Blaskin clutched the kind of head that should never have been without a hat. He was obviously not feeling well. Ever since the revelation that he was my father it had been hard to think of him as such. At twenty-five years of age, when the news broke, I no longer needed a father. Before then, he’d have been a bloody pest. Maybe if he and my mother had managed to live a normal life when they finally got married our connection would have been more convincing, but the last thing we knew she had gone on a bus to join a lesbian commune in Turkey. At least Blaskin said, and if so, who could blame her — the way he had treated her after the first weeks of their reunion had worn off? Not that she had given him much peace, either.

Blaskin resembled a mad uncle more than anything, meaning he was more likable than if he had been my father, because whereas a father might have cast me off when I got into trouble with the police, Blaskin had generously stood by and given some help.

‘If you listen to me,’ I said, ‘your troubles are over, the present ones, anyway. I’ll spill what I know about Moggerhanger onto a tape recorder, so that all you’ve got to do is get it typed. That’ll give you a nice wad to show him, and he won’t mind as long as you hand something over.’

‘He’s already had a fat packet of stuff from me,’ Bill said.

‘That’s good, then. And as for the novel by Sidney Blood, you can write that, Billy. Read a couple, and you’ll soon spew it out. The typist can correct your bad grammar.’

Bill poured more drinks. ‘I’ve read scores already. They’re on every airport bookstall I’ve been through, as well as in pirated editions all over India. I’m game for having a go at writing one. It’ll pay Major Blaskin back for his wonderful hospitality.’

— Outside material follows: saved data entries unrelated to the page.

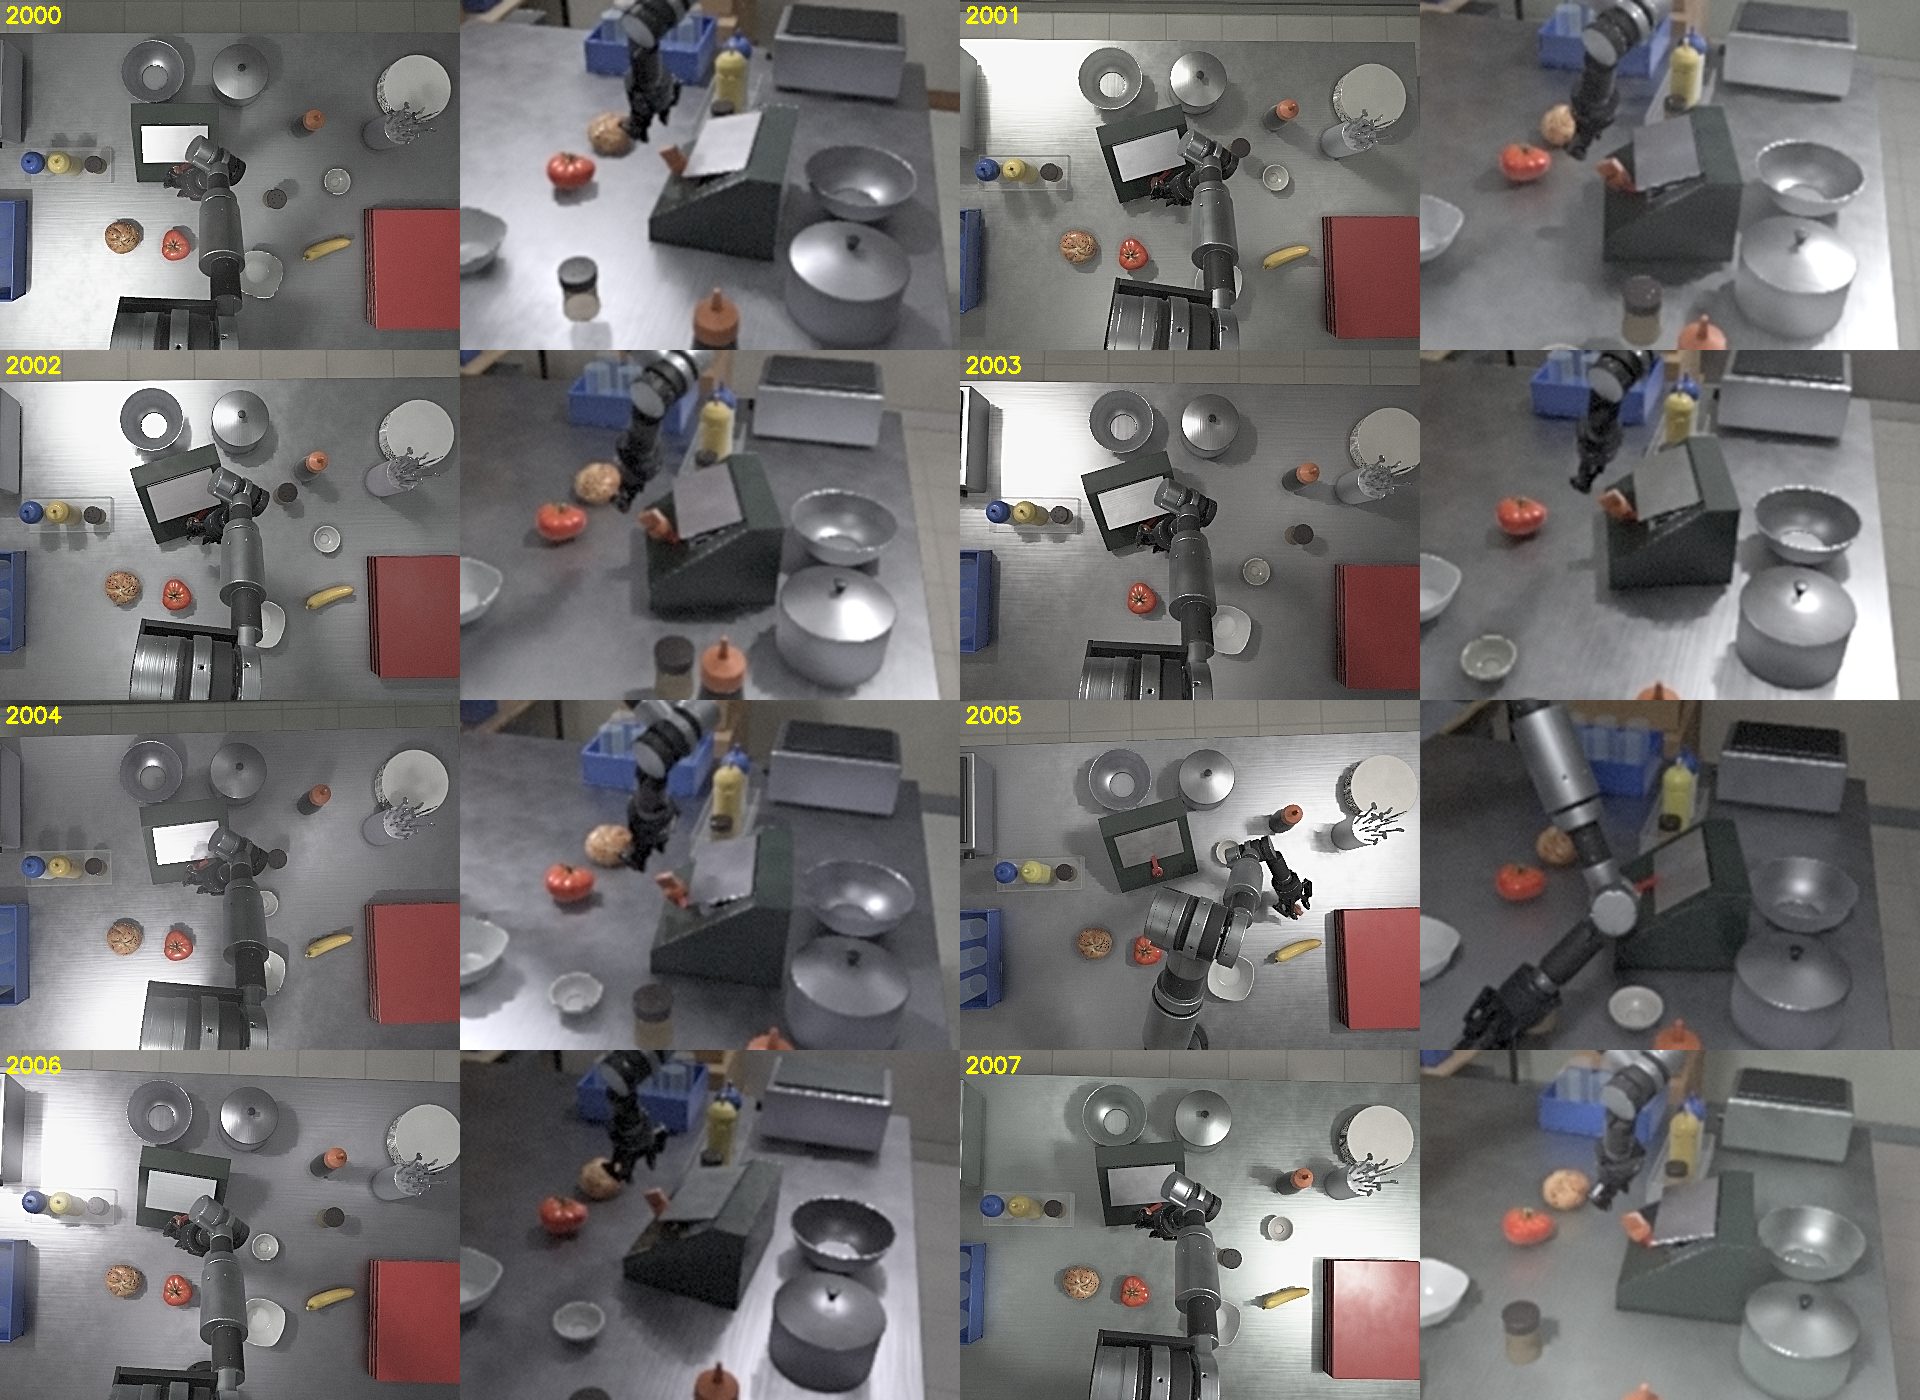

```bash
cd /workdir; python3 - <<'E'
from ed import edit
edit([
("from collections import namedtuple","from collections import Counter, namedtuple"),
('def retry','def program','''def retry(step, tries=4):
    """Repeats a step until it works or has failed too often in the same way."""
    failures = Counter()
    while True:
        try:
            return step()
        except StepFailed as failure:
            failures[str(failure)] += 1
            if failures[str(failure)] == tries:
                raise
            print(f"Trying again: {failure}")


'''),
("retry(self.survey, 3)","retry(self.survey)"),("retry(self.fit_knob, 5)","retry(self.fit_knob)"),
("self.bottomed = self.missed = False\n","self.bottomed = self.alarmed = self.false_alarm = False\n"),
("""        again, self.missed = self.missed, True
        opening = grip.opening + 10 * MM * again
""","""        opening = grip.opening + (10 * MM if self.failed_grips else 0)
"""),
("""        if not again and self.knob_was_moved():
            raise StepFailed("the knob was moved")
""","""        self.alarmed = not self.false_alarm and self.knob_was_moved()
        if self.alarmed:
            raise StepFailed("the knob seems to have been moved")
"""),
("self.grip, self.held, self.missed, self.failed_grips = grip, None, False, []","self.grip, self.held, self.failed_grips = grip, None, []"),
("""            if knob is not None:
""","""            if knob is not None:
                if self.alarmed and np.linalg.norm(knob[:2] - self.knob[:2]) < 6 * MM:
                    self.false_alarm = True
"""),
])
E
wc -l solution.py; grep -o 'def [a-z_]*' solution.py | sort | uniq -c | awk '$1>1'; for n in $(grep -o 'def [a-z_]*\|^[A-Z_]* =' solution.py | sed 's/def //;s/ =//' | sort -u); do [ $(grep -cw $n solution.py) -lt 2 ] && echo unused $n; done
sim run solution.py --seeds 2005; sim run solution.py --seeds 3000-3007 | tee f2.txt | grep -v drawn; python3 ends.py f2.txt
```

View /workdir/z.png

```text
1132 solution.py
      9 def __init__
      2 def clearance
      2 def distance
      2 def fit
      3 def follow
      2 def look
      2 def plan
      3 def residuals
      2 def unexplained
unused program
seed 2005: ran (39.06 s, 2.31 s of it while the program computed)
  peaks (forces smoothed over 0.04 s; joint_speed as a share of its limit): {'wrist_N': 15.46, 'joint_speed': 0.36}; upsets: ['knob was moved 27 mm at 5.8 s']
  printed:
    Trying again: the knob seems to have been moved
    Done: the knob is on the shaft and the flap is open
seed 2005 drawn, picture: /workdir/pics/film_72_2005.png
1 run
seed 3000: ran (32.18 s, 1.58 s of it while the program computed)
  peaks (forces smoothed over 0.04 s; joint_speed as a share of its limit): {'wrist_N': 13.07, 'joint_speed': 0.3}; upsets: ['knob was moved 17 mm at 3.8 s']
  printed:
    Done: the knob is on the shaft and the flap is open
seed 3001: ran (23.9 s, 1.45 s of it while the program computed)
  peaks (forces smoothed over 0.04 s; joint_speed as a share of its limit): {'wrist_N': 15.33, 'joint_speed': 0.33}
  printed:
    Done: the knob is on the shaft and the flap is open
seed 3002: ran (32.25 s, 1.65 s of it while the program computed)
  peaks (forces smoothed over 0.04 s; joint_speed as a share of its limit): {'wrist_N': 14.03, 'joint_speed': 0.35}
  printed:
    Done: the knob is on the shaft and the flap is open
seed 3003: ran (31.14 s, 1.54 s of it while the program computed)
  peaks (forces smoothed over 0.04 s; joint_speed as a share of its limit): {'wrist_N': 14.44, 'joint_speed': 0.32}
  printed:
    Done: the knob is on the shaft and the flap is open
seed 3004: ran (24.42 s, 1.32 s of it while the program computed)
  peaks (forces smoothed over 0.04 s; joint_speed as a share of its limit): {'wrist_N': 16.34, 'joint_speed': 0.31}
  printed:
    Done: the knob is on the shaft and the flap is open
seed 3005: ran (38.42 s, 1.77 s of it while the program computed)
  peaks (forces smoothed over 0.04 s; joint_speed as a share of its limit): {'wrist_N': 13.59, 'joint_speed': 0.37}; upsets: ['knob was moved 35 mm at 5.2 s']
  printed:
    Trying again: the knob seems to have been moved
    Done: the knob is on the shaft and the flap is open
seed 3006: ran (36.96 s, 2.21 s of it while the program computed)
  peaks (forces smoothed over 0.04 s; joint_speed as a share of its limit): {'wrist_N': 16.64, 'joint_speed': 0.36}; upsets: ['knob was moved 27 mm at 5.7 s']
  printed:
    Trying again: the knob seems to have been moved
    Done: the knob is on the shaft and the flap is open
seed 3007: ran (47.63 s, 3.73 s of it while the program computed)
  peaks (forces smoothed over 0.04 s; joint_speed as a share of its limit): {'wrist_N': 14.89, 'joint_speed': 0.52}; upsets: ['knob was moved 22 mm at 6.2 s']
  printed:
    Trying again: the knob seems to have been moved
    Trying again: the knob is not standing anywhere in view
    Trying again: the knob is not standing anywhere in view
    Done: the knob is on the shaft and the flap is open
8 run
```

Gilbert threaded his fingers together and smiled. ‘Acting Major, please.’

I stood up. ‘And so Gilbert can get on with his lecture, which he can finish by tonight.’

‘You mean I have to get to work right away?’ he wailed.

That was all the thanks and appreciation I got for my ingenuity. ‘I read in last week’s Guardian that the best medicine for a difficult menopause is work. In any case, if you don’t want to give your new novel to the present publisher — a novel that you haven’t yet written, I might add — why don’t you write a shit novel in a week and let them have that one to turn down? Then you’re free, and you can write a proper one for your new publisher.’